Influence of denoising of input signal on classification of object location by artificial neural network in ultrawideband radiointroscopy
Abstract
Background: A wide usage of impulse ultrawideband subsurface radars for a number of practical approaches in archeology, construction and humanitarian demining is holding back because of presence of noises and clutters of high level in the reflected field. It often makes the object classification practically unreal for at not big depths and distances from receiving and transmitting antennas. Besides of using special antenna system designs to improve recognition results, it is interesting to apply modern digital signal filtering techniques.
Objectives: To investigate the influence of denoising on the quality of artificial neural network recognition of subsurface objects and their coordinates for a model of additive gaussian noise of a different noise level.

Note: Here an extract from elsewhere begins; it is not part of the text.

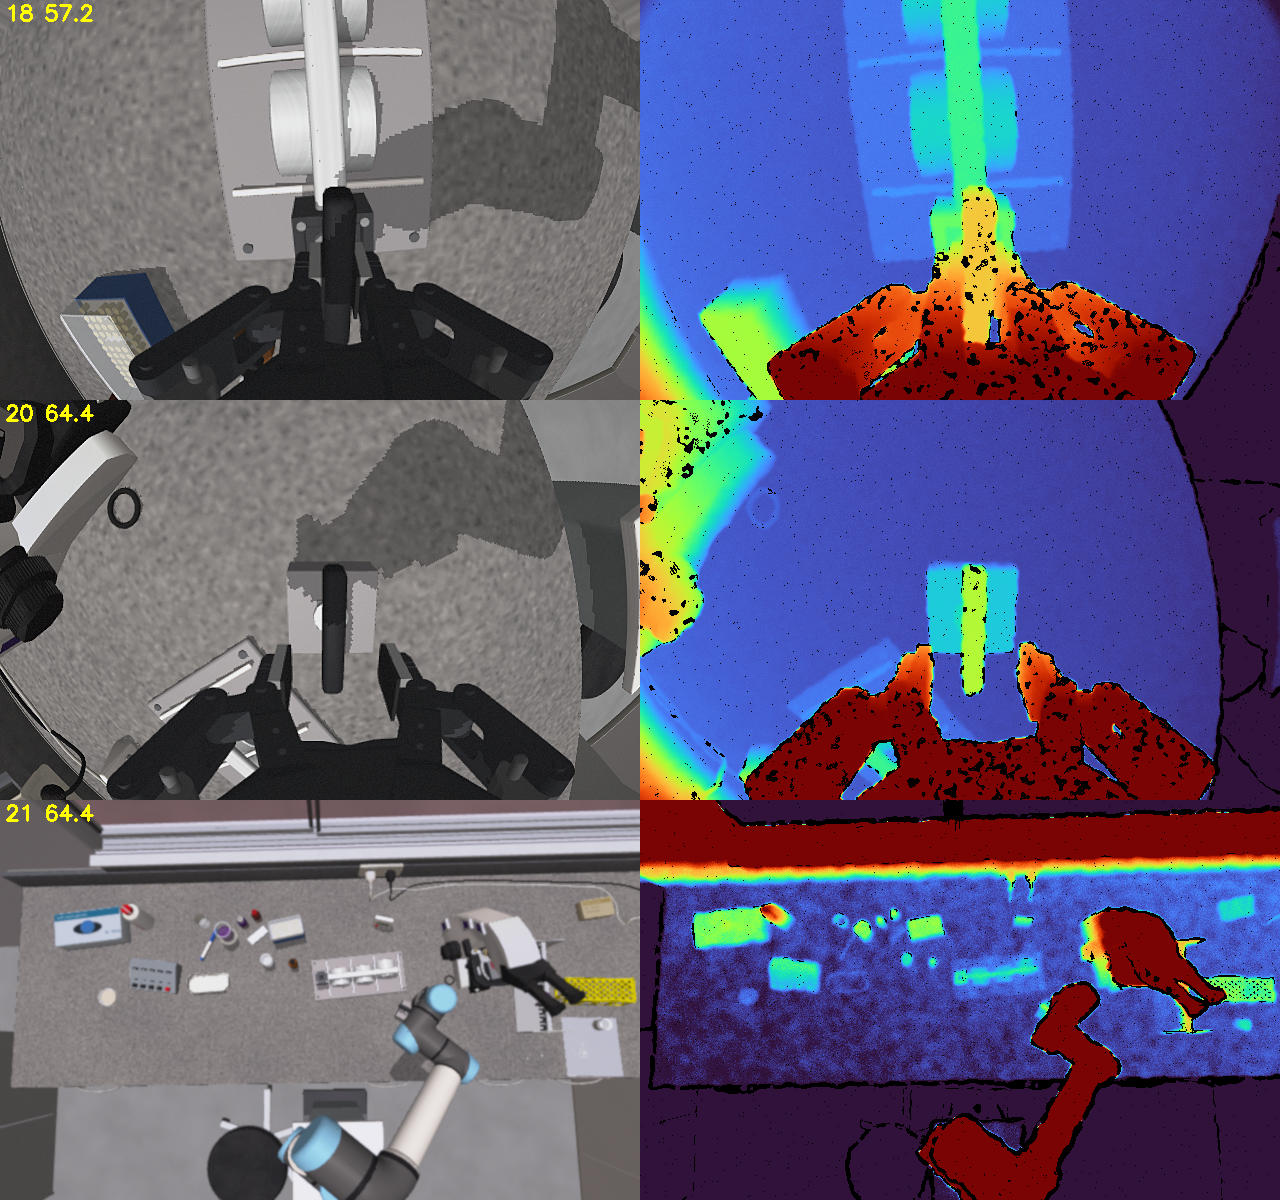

Materials and methods: In this paper the idea of improving the stability of recognition of hidden objects in the presence of outside noise by previous processing of input signals with the latest popular noise reduction methods, such as the caterpillar method and wavelet transform method is verified. To eliminate the randomness of the result of the neural network response for each realization of the additive noise of a given level, a sufficient number of attempts are calculated for each of the methods, and statistics are provided to illustrate the effectiveness of each of the approaches. To check the hypothesis of the efficiency of input signal denoising the numerical simulation of the model of a real ground surface with subsurface object is carried out by means of Finite Difference Time Domain method (FDTD). The artificial neural network is trained on the obtained ideal time dependences of the amplitudes of the reflected field to correctly recognize the position of the object. The training is subsequently checked on the same input signals with additional noise of a certain level. Recognition errors in the last case are compared with similar errors when popular noise reduction procedures are applied to noisy input signals.
Results: It is demonstrated that artificial neural networks have good approximating properties capable to effectively resist the noises in the input signals It is shown that for all noise levels, the caterpillar method statistically degrades the quality of an object recognition. The wavelet-transform method statistically improves slightly the classification of objects than for absence of denoising, but this result is not stable.
Conclusion: For effective application of methods of noise filtration in received signals of impulse radar it is nessusary to have previous knowledge about noise character or peculiarities of useful signal. Implementation of denoising techniques without the use of this knowledge cannot improve the recognition quality of surface objects.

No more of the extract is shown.